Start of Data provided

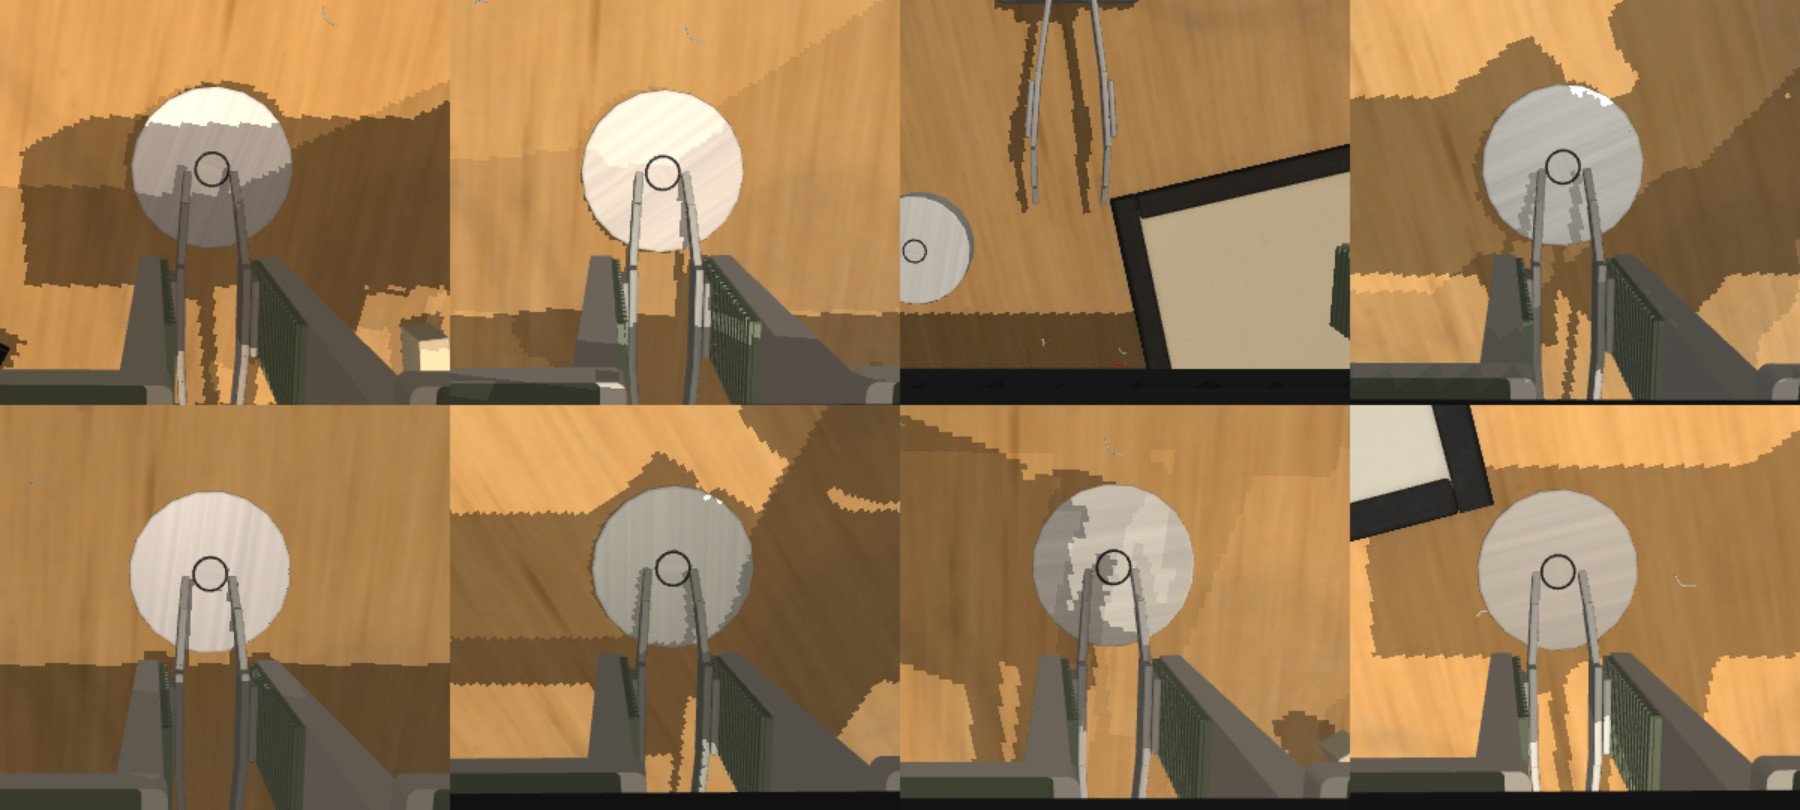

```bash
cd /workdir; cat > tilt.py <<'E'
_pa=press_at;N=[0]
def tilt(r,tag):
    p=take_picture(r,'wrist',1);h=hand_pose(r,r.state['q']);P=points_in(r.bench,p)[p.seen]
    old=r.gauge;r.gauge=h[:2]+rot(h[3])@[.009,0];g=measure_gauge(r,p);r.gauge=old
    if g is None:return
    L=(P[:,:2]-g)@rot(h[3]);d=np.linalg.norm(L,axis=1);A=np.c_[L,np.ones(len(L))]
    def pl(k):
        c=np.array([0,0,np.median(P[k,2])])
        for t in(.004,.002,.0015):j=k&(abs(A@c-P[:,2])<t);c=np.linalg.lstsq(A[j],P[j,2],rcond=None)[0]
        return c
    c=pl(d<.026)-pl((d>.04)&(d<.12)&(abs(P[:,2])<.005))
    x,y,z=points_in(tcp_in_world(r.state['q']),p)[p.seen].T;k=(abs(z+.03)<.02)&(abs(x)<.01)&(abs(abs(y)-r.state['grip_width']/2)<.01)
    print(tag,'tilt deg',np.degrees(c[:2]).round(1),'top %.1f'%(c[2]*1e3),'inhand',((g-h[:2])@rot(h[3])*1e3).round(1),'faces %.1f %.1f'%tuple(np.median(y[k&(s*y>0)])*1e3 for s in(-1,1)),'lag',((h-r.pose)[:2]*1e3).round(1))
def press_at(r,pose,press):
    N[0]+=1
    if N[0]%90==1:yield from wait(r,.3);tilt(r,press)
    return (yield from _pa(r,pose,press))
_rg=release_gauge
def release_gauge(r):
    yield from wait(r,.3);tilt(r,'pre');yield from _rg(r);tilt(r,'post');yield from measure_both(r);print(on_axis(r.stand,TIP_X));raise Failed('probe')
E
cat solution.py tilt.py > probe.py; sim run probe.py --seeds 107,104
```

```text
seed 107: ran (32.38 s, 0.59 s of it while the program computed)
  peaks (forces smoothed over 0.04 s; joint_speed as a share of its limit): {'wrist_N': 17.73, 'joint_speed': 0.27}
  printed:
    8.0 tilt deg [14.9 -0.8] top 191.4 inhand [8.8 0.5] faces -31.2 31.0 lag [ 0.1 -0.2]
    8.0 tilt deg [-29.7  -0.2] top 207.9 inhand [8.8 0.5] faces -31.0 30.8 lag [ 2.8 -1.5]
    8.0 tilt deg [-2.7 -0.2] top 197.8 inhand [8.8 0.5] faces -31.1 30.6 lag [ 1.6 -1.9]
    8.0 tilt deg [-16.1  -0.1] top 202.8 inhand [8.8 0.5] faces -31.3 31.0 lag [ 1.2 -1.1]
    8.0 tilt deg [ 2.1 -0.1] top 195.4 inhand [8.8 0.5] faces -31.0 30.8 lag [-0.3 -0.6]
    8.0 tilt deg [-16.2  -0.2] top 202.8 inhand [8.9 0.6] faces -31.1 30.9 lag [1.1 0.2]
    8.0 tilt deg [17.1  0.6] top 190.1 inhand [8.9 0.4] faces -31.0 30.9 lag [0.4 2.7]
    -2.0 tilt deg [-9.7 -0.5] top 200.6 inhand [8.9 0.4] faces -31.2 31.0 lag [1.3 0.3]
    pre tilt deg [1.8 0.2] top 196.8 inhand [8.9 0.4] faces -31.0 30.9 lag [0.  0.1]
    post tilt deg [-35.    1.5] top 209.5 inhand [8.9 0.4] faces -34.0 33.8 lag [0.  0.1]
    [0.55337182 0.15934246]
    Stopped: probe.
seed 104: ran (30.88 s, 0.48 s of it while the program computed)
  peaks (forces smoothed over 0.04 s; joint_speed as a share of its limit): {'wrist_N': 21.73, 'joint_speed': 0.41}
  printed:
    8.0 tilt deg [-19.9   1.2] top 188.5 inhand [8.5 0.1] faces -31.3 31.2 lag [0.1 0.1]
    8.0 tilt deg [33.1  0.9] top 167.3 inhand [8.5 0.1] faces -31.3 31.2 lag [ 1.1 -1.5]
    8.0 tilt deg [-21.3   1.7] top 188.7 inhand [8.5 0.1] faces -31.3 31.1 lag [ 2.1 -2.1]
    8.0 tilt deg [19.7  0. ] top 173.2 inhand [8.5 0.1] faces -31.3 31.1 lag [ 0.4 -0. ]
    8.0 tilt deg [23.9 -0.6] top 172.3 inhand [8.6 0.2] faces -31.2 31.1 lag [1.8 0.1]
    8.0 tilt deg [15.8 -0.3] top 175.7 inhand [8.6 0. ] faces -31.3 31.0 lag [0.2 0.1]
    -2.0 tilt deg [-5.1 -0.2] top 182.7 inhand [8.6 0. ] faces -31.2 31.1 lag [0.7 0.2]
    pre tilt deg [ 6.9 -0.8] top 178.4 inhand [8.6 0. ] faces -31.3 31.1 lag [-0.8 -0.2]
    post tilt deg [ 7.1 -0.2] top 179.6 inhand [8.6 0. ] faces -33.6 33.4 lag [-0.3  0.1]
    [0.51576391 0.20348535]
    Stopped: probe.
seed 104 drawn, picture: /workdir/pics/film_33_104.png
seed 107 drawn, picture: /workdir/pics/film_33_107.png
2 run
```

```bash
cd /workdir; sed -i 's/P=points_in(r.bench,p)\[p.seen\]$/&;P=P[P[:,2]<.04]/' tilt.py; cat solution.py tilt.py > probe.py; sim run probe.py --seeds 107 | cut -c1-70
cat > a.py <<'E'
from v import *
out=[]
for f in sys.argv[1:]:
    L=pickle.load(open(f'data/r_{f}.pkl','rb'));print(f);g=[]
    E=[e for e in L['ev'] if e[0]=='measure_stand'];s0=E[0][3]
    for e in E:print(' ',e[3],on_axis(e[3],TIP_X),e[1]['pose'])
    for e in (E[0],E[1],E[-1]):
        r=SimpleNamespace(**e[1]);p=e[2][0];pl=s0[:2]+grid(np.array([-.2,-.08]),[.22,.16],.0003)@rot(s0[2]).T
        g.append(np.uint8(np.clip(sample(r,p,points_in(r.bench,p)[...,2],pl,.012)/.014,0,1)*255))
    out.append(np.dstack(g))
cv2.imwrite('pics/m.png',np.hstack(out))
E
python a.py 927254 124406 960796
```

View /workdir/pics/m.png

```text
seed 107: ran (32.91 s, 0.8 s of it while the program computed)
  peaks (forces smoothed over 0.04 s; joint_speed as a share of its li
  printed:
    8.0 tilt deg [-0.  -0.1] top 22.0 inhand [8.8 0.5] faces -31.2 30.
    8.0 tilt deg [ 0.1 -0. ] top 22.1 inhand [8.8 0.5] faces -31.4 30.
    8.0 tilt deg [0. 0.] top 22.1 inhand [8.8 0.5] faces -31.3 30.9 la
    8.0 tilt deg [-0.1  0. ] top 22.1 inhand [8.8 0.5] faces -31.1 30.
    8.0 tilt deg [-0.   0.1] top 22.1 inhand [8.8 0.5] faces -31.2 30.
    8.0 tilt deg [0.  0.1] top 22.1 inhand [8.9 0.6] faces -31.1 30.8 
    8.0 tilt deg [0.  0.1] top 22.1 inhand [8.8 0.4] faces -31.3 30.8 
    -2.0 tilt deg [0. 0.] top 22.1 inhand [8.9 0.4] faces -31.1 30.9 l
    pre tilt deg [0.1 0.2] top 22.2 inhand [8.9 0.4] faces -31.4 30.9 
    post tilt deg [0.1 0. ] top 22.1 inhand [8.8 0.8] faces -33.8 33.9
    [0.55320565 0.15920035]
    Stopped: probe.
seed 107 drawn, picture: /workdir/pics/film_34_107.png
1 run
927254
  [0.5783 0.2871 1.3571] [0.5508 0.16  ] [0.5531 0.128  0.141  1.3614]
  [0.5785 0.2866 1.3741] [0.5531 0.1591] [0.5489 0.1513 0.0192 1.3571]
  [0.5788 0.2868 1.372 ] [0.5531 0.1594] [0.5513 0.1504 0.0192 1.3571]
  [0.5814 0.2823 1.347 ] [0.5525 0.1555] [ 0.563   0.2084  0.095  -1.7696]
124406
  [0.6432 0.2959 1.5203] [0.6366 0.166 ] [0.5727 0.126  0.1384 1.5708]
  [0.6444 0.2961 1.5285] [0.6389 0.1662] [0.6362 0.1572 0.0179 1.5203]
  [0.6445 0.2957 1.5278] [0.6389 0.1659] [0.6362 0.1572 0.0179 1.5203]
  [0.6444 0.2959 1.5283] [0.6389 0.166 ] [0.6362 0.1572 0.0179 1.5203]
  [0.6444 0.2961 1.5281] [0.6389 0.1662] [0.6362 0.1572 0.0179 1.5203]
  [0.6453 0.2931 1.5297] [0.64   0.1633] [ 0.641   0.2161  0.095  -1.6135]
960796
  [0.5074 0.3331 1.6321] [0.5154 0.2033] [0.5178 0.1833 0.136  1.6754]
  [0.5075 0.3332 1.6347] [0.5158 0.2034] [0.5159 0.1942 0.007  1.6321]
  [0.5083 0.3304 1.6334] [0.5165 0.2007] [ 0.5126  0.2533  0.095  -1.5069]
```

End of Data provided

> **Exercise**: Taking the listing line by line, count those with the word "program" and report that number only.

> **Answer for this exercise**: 3